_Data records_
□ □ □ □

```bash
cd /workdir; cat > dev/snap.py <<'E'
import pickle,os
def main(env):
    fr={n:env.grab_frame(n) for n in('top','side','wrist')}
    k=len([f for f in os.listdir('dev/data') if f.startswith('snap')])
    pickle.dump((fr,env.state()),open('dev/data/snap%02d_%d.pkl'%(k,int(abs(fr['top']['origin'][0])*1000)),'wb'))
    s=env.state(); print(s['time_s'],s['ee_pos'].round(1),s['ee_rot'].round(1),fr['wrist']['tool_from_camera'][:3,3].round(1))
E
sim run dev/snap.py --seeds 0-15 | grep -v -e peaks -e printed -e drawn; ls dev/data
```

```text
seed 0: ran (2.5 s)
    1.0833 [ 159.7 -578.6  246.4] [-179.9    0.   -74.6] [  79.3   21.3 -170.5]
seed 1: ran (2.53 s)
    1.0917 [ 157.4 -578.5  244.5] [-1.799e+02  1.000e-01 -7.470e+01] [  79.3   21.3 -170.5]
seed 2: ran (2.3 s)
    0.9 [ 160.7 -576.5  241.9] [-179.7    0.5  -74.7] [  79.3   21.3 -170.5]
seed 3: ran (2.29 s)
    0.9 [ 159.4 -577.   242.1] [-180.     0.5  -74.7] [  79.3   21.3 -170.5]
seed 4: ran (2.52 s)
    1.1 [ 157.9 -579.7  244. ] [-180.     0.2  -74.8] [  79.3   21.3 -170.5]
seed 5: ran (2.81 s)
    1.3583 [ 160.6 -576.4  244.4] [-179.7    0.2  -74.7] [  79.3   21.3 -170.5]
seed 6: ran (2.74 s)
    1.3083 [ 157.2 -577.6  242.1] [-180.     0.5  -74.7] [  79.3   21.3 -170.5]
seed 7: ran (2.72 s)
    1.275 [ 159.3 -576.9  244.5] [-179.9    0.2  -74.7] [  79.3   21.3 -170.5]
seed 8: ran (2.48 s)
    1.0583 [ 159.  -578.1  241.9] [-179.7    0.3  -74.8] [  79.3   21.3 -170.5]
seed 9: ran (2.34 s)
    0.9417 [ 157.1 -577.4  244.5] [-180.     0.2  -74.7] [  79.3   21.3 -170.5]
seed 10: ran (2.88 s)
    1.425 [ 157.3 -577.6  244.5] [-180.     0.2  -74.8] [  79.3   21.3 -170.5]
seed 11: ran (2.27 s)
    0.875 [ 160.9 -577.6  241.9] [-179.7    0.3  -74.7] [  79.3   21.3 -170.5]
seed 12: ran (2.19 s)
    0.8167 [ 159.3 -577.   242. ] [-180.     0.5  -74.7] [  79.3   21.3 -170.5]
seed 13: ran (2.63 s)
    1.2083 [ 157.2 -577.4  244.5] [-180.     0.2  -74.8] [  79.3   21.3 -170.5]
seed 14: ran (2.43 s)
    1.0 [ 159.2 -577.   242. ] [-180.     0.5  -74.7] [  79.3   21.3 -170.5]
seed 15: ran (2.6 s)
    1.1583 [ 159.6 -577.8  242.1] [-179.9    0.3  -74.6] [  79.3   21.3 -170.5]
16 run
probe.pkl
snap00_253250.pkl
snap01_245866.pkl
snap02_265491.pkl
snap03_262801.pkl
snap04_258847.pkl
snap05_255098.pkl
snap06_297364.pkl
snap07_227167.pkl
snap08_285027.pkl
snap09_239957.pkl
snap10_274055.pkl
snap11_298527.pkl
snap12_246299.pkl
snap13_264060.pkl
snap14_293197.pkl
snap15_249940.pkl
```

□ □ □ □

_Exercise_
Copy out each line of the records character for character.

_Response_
```bash
cd /workdir; cat > dev/snap.py <<'E'
import pickle,os
def main(env):
    fr={n:env.grab_frame(n) for n in('top','side','wrist')}
    k=len([f for f in os.listdir('dev/data') if f.startswith('snap')])
    pickle.dump((fr,env.state()),open('dev/data/snap%02d_%d.pkl'%(k,int(abs(fr['top']['origin'][0])*1000)),'wb'))
    s=env.state(); print(s['time_s'],s['ee_pos'].round(1),s['ee_rot'].round(1),fr['wrist']['tool_from_camera'][:3,3].round(1))
E
sim run dev/snap.py --seeds 0-15 | grep -v -e peaks -e printed -e drawn; ls dev/data
```

```text
seed 0: ran (2.5 s)
    1.0833 [ 159.7 -578.6  246.4] [-179.9    0.   -74.6] [  79.3   21.3 -170.5]
seed 1: ran (2.53 s)
    1.0917 [ 157.4 -578.5  244.5] [-1.799e+02  1.000e-01 -7.470e+01] [  79.3   21.3 -170.5]
seed 2: ran (2.3 s)
    0.9 [ 160.7 -576.5  241.9] [-179.7    0.5  -74.7] [  79.3   21.3 -170.5]
seed 3: ran (2.29 s)
    0.9 [ 159.4 -577.   242.1] [-180.     0.5  -74.7] [  79.3   21.3 -170.5]
seed 4: ran (2.52 s)
    1.1 [ 157.9 -579.7  244. ] [-180.     0.2  -74.8] [  79.3   21.3 -170.5]
seed 5: ran (2.81 s)
    1.3583 [ 160.6 -576.4  244.4] [-179.7    0.2  -74.7] [  79.3   21.3 -170.5]
seed 6: ran (2.74 s)
    1.3083 [ 157.2 -577.6  242.1] [-180.     0.5  -74.7] [  79.3   21.3 -170.5]
seed 7: ran (2.72 s)
    1.275 [ 159.3 -576.9  244.5] [-179.9    0.2  -74.7] [  79.3   21.3 -170.5]
seed 8: ran (2.48 s)
    1.0583 [ 159.  -578.1  241.9] [-179.7    0.3  -74.8] [  79.3   21.3 -170.5]
seed 9: ran (2.34 s)
    0.9417 [ 157.1 -577.4  244.5] [-180.     0.2  -74.7] [  79.3   21.3 -170.5]
seed 10: ran (2.88 s)
    1.425 [ 157.3 -577.6  244.5] [-180.     0.2  -74.8] [  79.3   21.3 -170.5]
seed 11: ran (2.27 s)
    0.875 [ 160.9 -577.6  241.9] [-179.7    0.3  -74.7] [  79.3   21.3 -170.5]
seed 12: ran (2.19 s)
    0.8167 [ 159.3 -577.   242. ] [-180.     0.5  -74.7] [  79.3   21.3 -170.5]
seed 13: ran (2.63 s)
    1.2083 [ 157.2 -577.4  244.5] [-180.     0.2  -74.8] [  79.3   21.3 -170.5]
seed 14: ran (2.43 s)
    1.0 [ 159.2 -577.   242. ] [-180.     0.5  -74.7] [  79.3   21.3 -170.5]
seed 15: ran (2.6 s)
    1.1583 [ 159.6 -577.8  242.1] [-179.9    0.3  -74.6] [  79.3   21.3 -170.5]
16 run
probe.pkl
snap00_253250.pkl
snap01_245866.pkl
snap02_265491.pkl
snap03_262801.pkl
snap04_258847.pkl
snap05_255098.pkl
snap06_297364.pkl
snap07_227167.pkl
snap08_285027.pkl
snap09_239957.pkl
snap10_274055.pkl
snap11_298527.pkl
snap12_246299.pkl
snap13_264060.pkl
snap14_293197.pkl
snap15_249940.pkl
```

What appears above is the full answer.